Algunas preocupaciones empeoraban por las noches, aunque con la llegada del amanecer parecían manejables. Podían desaparecer como una pesadilla con la primera taza de café, o se podían desvanecer a medida que avanzaba el día con sus quehaceres, ya que el cerebro no tenía la menor oportunidad para ahondar en errores y en oportunidades desaprovechadas, arrepentimientos o preocupaciones por el futuro. Polly presentía que sus preocupaciones no eran de las que desaparecían fácilmente. Ojalá no hubiera horneado todo ese pan solo para molestar a Gillian Manse y, si era sincera consigo misma, para lucirse. Si no hubiera discutido con ella, la mujer podría haberla dejado tranquila y en esos momentos no estaría enfrentándose a un inminente desalojo. ¡Ay, Dios!
Aunque el dormitorio estaba helado por la falta de calefacción, se levantó, envolviéndose con el edredón de plumas, y atravesó la sala de estar dando saltitos hasta llegar a la tetera. Beber algo caliente la ayudaría. Encendería la luz y leería un libro. En realidad, haría algo que distrajera su mente de todas esas cosas y que evitara que su ridículo cerebro siguiera dando vueltas a lo mismo. Conectó el termo del agua. Tardaría dos horas en calentarse lo suficiente como para poder darse un baño, pero no le importaba; si volvía a dormirse, se bañaría por la mañana. No obstante, de alguna forma sabía que no se quedaría dormida de nuevo. Tendría que apañárselas. Al día siguiente no tenía que hacer nada. Ni tampoco al otro. Si tenía que dormir por la mañana, lo haría. Hasta Neil estaba frito, con los ojos cerrados en su cajita. Se encontraba totalmente sola.
Envuelta en el edredón, se acercó a la ventana para echar un vistazo al exterior. No había mucho que ver, pero el hecho de que los barcos pesqueros estuvieran faenando le provocaba la sensación de no estar sola, de que allí fuera, en algún lugar, Tarnie, Jayden, Archie y el resto estaban despiertos, tal vez también bebiendo té, entre las plateadas escamas y las aletas siempre en movimiento de los bancos de peces; cosiendo redes o sacando palas de hielo de la máquina para mantener fresca la carga a fin de que por la mañana llegara a los mercados de Penzance y de otros puntos a lo largo de la costa.
Con todo lo que tenía en la cabeza, se le había olvidado la ridícula historia de Jayden sobre el fantasma de la mujer hasta que llegó a la ventana.
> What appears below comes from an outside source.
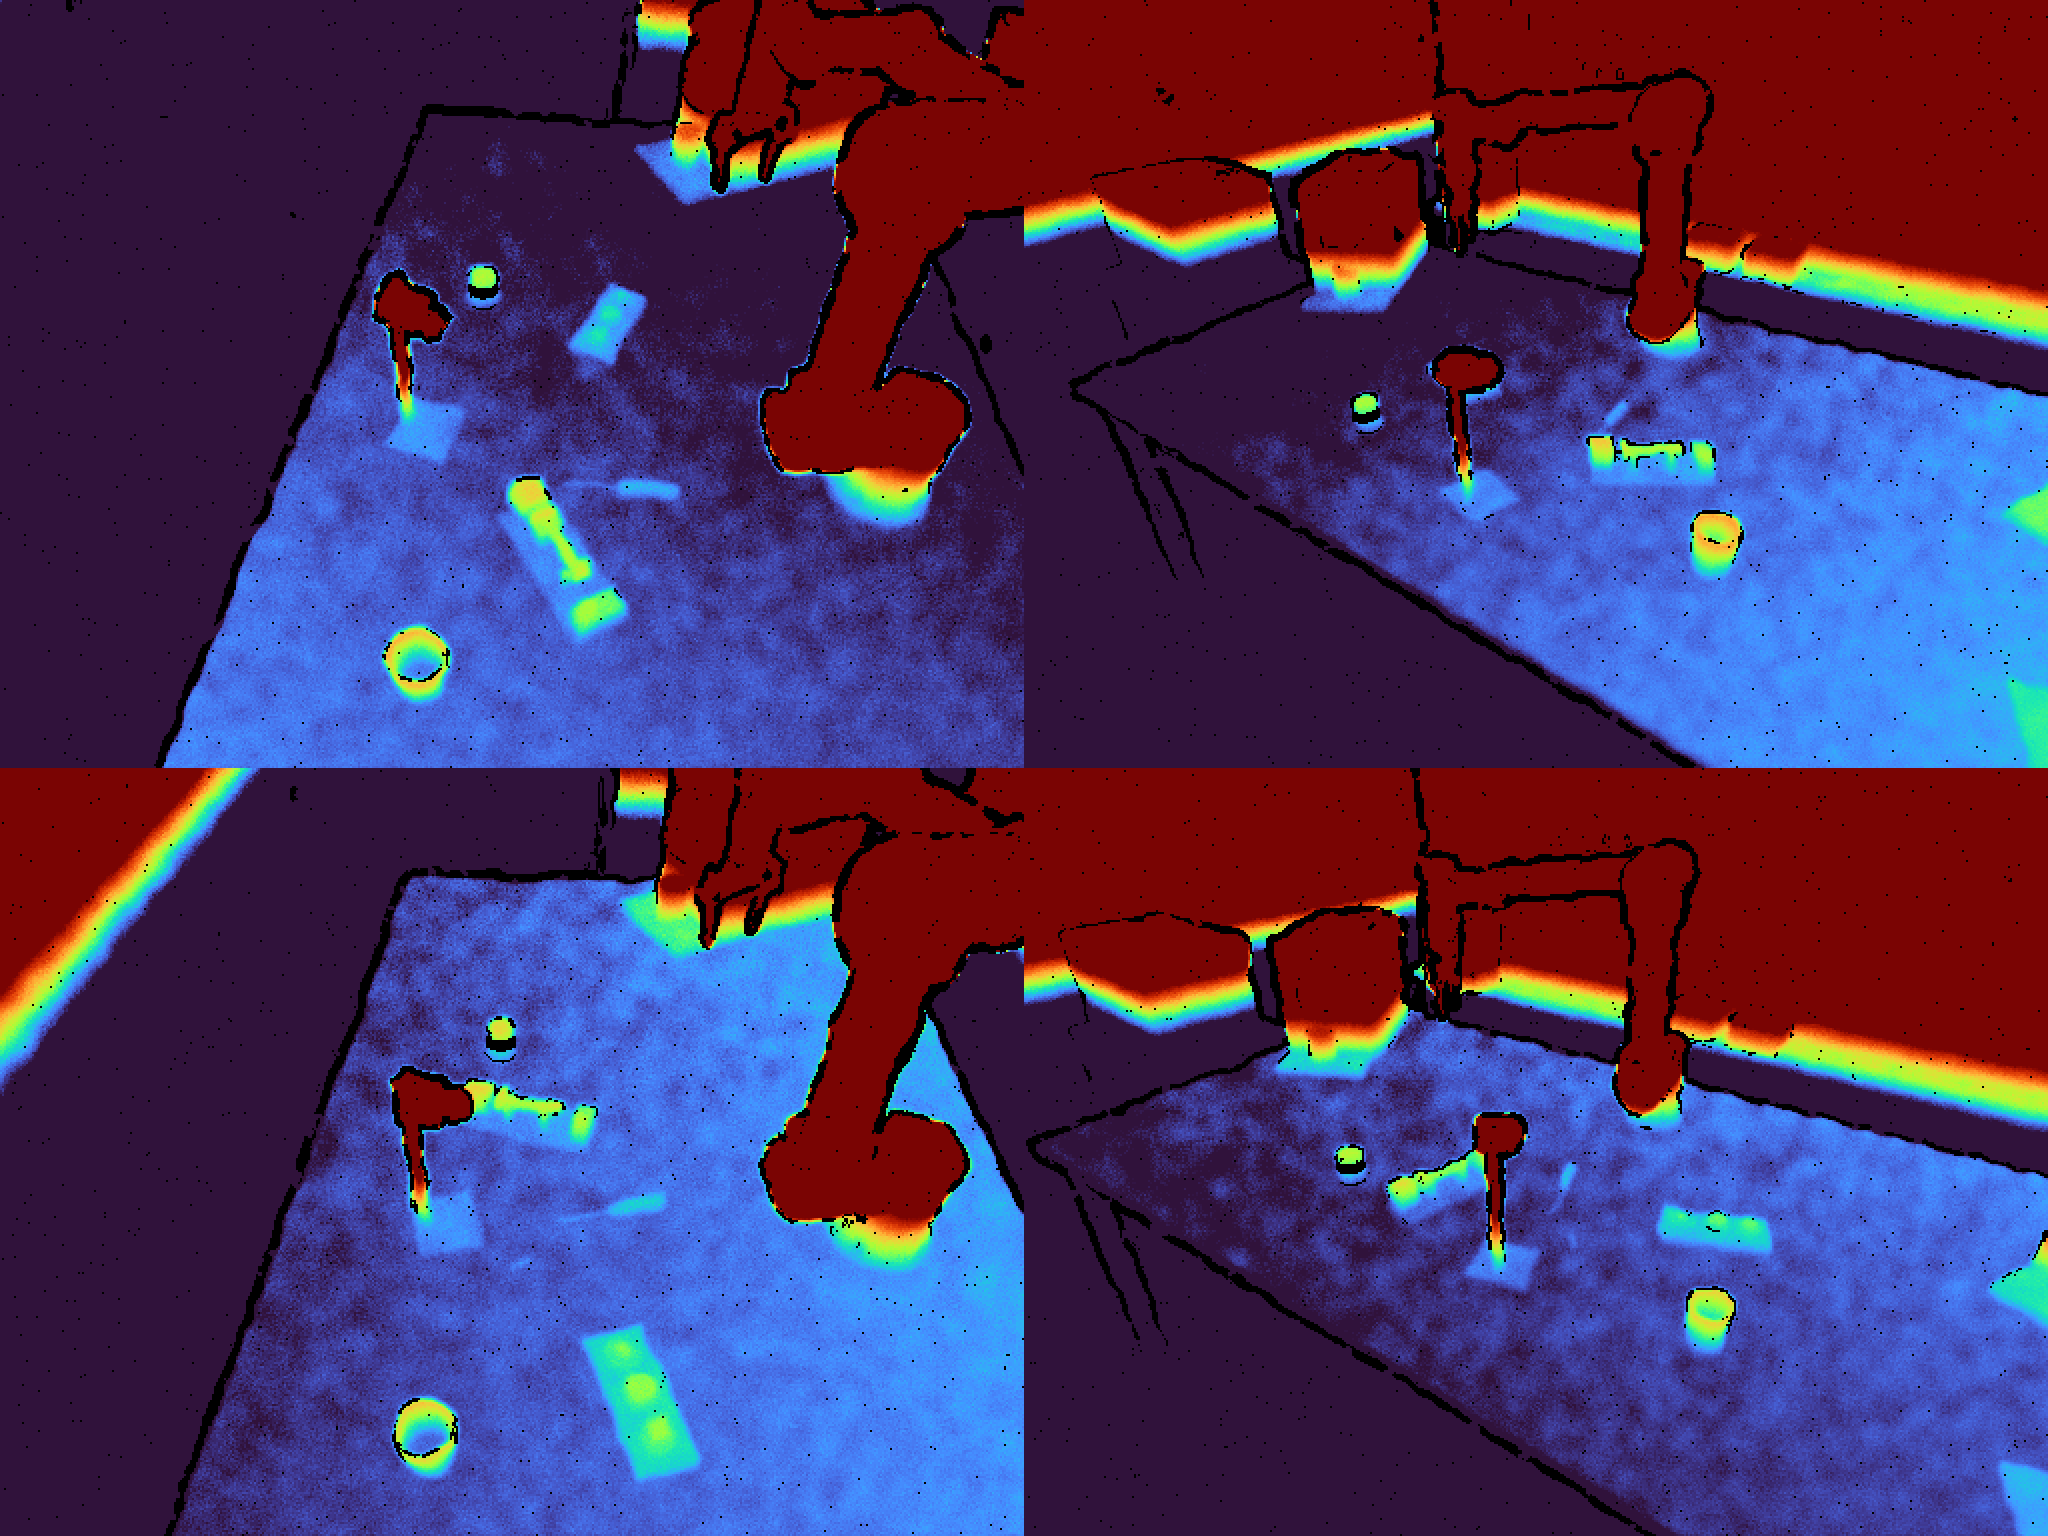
Cuando el haz de luz del faro la iluminó, sintió un subidón de adrenalina, pero estaba tan agotada y triste por los acontecimientos que carecía de la energía suficiente para asustarse por lo sobrenatural. Su vida real, pensó, era ya bastante aterradora.
Sus ojos se ajustaron a la oscuridad del puerto: las piedras, el reflejo de la luna en el agua (era una noche inusualmente clara), unos cuantos coches aparcados, las farolas apagadas de la calle… y entonces la vio. Estiró el cuello y aguzó la mirada, al tiempo que el corazón amenazaba con salírsele del pecho. Allí estaba. Una figura, en la misma posición que la otra vez, de pie en la muralla, completamente inmóvil mientras miraba el mar como si fuera una estatua.
Polly contuvo el aliento. Echó un vistazo por la habitación, rápidamente, para asegurase de que todas sus cosas seguían allí. Para asegurarse de que no había desaparecido y vuelto a aparecer en un pasado lejano. La luz la deslumbró de nuevo y parpadeó una vez, dos, para acostumbrarse a la oscuridad. Y entonces se armó de valor y abrió la ventana. El crujido de la madera le pareció ensordecedor en el silencio de la noche, pero no le importó. El miedo y la ansiedad le infundían coraje. Se inclinó hacia delante, estirándose para ver la figura.
—¡Oye! —gritó—. ¡Oye!
La figura se volvió, sorprendida. Al hacerlo, la luz del faro pasó de nuevo sobre ella y Polly vio horrorizada cómo la figura se resbalaba y caía, con las faldas y su larga melena agitándose en el aire.
No tenía tiempo para pensar. Polly agarró el chaquetón y se lo echó por los hombros, sobre el pijama. Después se puso unas botas y salió corriendo por la puerta, tras lo cual bajó la escalera a toda prisa. Eso no era una aparición ni algo que hubiera soñado. Había alguien allí fuera, en esa noche fría y ventosa.
Una vez en la calle, momentáneamente desorientada, deseó haber llevado consigo una linterna. La luna estaba casi llena, pero las siluetas oscuras cobraban una nueva dimensión y no estaba muy segura de la ubicación exacta de la muralla del puerto hacia la que se encaminaba. Cuando por fin llegó a un hueco en la muralla, miró hacia abajo y jadeó.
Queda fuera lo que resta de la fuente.